Um eine mit Gelatine beschichtete 24-Well-Platte herzustellen, geben Sie 200 Mikroliter der 0,2%igen Gelatinelösung in jede Well. Schütteln Sie die Platte vorsichtig, um die Lösung gleichmäßig zu verteilen und die Wells bei Raumtemperatur beschichten zu lassen. Entfernen Sie nach 15 Minuten mit einem Vakuumsauger vorsichtig alle Gelatinereste aus den Vertiefungen.
Geben Sie 0,5 Milliliter frisch zubereitete NBIL-Medien in jede Vertiefung. Und legen Sie die Platte zum Vorwärmen in einen Gewebekultur-Inkubator. Aliquotieren Sie 30 Milliliter Waschmedien in ein konisches 50-Milliliter-Röhrchen.

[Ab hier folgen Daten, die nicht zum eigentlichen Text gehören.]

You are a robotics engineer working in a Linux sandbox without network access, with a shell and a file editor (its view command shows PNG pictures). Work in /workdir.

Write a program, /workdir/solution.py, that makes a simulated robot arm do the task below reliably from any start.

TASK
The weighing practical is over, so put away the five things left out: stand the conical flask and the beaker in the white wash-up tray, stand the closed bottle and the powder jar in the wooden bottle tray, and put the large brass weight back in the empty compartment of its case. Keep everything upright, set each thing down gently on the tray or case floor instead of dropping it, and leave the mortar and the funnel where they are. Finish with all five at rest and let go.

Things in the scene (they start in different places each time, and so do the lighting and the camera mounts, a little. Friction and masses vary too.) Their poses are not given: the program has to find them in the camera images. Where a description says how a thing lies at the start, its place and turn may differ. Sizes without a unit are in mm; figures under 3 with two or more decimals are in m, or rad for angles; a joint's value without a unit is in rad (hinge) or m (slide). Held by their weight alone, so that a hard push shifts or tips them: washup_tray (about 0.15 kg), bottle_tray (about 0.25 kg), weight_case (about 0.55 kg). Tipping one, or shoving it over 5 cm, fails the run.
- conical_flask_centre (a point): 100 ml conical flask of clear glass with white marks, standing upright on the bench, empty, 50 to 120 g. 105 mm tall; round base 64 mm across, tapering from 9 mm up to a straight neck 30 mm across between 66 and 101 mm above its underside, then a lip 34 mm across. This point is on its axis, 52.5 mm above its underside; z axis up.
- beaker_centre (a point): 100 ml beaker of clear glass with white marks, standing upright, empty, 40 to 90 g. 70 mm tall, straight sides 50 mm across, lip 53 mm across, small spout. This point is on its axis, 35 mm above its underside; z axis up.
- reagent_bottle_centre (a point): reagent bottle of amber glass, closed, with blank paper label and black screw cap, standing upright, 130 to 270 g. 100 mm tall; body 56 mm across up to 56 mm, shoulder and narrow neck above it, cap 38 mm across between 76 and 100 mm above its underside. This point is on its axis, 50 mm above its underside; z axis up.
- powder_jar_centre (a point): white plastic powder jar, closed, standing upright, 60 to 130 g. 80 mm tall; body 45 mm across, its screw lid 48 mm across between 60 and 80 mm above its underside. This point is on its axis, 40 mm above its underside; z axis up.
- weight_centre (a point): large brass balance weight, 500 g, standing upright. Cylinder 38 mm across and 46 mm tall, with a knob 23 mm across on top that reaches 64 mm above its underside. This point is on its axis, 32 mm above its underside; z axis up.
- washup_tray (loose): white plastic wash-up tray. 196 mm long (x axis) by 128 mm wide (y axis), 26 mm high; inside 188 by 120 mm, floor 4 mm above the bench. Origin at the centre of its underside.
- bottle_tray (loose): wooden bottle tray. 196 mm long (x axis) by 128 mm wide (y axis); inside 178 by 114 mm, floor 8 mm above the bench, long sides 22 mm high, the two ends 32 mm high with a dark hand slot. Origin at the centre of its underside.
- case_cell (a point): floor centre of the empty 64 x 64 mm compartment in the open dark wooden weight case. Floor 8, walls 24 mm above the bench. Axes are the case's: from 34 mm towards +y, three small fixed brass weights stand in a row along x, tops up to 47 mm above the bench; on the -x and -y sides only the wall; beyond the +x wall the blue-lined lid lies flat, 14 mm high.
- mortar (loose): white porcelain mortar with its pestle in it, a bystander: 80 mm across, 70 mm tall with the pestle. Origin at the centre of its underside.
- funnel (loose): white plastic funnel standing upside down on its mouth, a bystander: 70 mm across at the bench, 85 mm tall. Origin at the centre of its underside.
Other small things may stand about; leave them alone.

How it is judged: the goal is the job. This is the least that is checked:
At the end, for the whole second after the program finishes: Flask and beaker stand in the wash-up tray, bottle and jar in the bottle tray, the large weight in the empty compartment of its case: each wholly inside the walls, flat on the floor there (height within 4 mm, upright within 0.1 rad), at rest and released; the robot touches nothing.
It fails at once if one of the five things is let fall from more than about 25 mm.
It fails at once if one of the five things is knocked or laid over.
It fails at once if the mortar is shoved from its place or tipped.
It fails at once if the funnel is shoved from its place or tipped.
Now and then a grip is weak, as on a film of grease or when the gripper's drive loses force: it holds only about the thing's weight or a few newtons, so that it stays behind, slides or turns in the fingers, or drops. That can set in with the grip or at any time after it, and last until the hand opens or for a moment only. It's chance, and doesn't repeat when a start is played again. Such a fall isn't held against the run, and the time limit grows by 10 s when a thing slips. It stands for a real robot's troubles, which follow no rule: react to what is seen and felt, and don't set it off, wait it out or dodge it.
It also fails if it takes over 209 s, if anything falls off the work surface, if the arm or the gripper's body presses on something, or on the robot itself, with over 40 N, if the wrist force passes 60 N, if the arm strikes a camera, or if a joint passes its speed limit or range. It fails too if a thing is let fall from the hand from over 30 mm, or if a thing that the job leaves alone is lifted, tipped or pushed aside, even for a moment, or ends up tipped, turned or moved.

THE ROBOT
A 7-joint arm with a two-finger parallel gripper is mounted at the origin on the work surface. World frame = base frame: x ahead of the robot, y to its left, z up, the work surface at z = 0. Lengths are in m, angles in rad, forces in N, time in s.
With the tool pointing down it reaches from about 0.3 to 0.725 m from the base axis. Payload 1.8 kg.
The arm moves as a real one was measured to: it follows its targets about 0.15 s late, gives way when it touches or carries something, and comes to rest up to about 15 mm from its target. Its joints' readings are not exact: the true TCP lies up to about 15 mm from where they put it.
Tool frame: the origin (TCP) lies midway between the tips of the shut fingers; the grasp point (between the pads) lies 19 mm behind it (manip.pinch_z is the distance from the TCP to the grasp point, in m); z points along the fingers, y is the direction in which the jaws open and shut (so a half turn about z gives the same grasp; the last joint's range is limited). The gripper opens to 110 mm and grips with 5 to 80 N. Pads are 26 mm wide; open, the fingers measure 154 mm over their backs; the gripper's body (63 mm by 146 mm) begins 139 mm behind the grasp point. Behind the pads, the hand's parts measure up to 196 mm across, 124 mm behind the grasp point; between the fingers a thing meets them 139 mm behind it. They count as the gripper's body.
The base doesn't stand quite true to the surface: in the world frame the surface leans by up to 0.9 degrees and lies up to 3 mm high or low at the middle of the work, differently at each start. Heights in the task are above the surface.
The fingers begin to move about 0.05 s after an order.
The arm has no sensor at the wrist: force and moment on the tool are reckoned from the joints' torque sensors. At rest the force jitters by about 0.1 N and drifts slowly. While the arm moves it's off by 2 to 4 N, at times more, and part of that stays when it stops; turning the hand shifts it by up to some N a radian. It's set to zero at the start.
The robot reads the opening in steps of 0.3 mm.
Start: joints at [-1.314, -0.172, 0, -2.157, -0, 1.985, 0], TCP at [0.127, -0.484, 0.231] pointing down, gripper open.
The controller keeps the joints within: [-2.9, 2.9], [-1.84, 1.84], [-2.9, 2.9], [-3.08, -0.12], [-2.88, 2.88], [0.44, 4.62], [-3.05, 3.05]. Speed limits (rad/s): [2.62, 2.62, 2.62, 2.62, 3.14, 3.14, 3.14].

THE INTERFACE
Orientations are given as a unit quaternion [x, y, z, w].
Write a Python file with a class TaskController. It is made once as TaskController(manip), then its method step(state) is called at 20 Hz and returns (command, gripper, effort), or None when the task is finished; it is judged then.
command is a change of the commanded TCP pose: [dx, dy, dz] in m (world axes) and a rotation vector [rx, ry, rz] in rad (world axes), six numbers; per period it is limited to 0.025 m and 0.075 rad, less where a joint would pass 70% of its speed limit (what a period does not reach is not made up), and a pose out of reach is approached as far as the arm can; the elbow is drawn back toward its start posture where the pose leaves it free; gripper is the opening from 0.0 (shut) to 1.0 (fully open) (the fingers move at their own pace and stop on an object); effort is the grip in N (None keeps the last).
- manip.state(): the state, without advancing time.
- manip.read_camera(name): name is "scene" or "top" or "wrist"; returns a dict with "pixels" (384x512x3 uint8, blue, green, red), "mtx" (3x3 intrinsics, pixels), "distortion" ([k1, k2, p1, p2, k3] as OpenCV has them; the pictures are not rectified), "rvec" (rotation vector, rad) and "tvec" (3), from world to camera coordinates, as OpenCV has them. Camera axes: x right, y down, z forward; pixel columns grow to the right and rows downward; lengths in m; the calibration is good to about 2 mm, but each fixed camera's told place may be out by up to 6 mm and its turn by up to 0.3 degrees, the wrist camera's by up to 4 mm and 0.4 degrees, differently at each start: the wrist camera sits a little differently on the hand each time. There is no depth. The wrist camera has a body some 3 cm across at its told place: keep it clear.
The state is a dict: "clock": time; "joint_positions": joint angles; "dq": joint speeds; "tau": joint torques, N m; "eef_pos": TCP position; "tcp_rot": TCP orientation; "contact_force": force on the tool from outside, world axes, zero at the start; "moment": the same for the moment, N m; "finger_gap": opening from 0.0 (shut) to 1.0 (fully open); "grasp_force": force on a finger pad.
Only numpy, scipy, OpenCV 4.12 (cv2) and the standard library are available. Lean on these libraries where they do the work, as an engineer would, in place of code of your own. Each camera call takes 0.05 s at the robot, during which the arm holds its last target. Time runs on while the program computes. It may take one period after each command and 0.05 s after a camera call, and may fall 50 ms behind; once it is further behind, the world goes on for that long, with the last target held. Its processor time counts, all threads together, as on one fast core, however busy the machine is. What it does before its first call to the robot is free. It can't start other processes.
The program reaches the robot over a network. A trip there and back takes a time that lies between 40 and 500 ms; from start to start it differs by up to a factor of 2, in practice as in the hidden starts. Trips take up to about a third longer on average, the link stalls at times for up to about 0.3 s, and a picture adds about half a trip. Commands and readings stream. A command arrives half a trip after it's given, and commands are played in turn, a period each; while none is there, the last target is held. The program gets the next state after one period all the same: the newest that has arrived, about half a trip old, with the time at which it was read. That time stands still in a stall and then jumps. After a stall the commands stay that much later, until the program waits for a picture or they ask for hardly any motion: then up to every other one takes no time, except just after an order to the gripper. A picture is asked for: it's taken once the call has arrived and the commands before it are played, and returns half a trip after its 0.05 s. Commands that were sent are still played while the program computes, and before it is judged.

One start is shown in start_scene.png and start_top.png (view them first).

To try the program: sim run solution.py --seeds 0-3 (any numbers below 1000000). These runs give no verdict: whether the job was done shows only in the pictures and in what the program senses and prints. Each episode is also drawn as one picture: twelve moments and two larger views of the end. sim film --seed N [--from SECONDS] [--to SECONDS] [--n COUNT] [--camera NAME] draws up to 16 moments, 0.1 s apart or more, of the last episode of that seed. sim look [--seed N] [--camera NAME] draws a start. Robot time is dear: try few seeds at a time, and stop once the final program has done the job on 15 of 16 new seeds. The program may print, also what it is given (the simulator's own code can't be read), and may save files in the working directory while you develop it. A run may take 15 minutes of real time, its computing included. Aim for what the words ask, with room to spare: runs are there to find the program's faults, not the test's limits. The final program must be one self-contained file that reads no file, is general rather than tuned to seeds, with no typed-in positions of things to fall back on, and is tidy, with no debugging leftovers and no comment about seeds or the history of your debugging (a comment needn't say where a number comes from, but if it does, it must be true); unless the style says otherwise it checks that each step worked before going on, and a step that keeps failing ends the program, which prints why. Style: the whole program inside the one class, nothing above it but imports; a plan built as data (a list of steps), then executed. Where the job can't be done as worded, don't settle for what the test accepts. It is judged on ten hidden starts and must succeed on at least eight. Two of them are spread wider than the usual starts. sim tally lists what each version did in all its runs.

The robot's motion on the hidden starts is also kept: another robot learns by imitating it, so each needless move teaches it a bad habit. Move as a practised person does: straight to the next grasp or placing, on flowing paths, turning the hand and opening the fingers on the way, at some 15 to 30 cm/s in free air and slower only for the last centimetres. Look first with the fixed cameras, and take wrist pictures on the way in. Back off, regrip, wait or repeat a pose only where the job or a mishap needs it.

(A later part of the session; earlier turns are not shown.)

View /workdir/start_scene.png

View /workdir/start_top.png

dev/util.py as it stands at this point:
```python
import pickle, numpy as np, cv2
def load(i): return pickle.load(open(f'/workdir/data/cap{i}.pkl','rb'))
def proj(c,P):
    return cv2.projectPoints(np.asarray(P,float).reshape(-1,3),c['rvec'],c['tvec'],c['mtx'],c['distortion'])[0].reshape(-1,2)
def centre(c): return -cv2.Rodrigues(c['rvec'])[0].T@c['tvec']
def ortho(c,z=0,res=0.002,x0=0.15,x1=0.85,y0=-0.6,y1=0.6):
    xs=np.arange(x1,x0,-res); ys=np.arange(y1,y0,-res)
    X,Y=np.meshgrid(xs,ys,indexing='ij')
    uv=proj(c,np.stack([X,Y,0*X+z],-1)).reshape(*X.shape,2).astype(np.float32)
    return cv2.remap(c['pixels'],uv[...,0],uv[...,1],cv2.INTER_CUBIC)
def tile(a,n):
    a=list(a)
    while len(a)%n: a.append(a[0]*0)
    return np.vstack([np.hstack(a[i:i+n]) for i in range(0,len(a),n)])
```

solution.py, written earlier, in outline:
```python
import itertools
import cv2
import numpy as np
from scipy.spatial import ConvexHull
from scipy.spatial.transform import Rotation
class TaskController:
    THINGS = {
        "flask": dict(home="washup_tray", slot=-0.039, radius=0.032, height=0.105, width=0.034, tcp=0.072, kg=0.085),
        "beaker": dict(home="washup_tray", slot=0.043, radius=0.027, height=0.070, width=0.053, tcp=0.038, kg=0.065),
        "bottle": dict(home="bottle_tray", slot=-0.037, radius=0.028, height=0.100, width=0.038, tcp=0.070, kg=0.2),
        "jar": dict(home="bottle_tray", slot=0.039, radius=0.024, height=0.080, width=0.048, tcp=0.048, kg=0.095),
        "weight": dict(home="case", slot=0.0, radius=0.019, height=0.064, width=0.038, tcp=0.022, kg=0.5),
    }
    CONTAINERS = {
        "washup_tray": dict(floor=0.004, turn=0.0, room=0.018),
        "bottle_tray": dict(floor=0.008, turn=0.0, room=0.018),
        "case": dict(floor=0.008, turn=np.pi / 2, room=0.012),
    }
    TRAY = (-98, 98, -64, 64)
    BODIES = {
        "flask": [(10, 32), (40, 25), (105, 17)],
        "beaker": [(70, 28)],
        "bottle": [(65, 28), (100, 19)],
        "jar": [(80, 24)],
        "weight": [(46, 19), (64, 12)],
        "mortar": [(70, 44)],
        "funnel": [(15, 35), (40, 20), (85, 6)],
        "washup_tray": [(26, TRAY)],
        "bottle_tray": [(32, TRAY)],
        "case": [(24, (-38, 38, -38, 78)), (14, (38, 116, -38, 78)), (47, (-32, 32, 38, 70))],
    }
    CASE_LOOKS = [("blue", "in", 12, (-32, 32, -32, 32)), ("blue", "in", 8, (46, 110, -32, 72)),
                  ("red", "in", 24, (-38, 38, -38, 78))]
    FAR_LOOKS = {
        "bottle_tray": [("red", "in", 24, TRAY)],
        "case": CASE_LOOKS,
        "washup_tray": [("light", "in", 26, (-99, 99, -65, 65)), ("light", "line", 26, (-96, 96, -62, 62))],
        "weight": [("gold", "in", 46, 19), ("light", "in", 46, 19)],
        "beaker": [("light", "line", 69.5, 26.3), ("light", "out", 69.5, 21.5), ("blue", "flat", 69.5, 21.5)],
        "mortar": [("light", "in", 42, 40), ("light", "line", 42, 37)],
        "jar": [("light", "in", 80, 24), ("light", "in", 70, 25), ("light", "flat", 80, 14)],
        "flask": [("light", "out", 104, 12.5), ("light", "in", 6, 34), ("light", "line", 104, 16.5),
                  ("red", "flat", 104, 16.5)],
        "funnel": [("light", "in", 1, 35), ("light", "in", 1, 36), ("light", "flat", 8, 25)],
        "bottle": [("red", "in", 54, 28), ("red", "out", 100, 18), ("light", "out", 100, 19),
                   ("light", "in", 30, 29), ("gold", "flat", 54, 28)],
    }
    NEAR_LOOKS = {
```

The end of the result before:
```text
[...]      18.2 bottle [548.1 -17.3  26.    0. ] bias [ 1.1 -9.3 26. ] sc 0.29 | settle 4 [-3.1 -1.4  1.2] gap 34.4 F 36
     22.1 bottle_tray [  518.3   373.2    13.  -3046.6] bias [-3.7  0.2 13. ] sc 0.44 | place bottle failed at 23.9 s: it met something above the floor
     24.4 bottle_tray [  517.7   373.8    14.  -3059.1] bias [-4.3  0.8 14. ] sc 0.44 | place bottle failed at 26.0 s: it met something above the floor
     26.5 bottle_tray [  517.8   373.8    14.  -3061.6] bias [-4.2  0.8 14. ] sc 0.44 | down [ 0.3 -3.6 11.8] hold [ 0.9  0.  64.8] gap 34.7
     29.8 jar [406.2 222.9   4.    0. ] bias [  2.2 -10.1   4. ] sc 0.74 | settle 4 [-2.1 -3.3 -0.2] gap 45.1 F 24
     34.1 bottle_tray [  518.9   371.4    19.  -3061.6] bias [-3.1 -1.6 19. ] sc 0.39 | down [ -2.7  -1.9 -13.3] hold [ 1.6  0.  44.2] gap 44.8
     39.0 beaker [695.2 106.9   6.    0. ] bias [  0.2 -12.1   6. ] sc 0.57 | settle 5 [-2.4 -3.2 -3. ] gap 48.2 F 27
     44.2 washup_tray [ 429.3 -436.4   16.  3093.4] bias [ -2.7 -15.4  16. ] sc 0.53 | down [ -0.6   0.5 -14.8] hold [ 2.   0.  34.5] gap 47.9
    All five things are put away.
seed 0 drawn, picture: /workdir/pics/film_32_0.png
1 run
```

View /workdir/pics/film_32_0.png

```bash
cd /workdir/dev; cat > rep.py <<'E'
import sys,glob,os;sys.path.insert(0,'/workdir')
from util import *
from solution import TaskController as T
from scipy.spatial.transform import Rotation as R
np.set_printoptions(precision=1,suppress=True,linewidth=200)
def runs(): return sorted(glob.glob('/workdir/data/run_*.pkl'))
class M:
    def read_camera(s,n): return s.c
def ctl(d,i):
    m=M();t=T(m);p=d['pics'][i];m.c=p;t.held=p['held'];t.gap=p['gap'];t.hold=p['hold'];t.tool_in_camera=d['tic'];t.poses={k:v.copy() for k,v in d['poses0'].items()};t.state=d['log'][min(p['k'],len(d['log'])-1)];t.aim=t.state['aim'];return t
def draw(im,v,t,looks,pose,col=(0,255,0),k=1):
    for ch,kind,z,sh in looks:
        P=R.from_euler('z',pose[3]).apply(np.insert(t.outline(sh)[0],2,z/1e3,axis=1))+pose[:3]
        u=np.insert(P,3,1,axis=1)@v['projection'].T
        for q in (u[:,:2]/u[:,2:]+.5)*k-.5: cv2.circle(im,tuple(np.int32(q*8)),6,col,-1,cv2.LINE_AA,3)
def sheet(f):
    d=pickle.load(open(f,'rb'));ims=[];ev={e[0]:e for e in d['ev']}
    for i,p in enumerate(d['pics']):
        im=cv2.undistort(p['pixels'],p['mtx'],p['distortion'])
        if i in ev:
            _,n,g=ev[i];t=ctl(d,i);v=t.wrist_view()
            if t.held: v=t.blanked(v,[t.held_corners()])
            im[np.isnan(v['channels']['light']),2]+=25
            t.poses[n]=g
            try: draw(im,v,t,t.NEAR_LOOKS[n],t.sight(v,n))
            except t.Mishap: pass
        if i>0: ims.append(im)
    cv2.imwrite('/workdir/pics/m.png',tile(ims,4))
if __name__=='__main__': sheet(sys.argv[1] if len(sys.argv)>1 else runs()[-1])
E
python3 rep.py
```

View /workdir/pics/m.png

Aspirieren Sie das Medium aus der Gewebekulturschale von mES-Zellen und fügen Sie die erforderliche Menge des Zellablösungsmediums hinzu. Pipettieren Sie nach drei bis fünf Minuten 15 bis 20 Mal mit einer P1.000-Pipette auf und ab. Beobachten Sie die Zellen unter einem Mikroskop.

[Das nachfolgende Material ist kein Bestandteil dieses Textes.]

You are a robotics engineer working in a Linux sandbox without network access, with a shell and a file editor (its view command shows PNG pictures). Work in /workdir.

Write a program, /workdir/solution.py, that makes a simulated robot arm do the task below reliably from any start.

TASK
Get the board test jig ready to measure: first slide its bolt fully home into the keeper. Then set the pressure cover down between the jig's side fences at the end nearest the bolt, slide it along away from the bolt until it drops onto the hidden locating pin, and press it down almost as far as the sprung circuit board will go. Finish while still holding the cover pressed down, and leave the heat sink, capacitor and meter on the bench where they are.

Um eine einzellige Suspension zu gewährleisten, geben Sie die Zellensuspension in ein 50-Milliliter-Röhrchen mit Waschmedien. Die Suspension bei 300 g fünf Minuten bei Raumtemperatur zentrifugieren und das Waschmedium absaugen. Resuspendieren Sie das Pellet in ca. 300 Mikrolitern Waschmedium.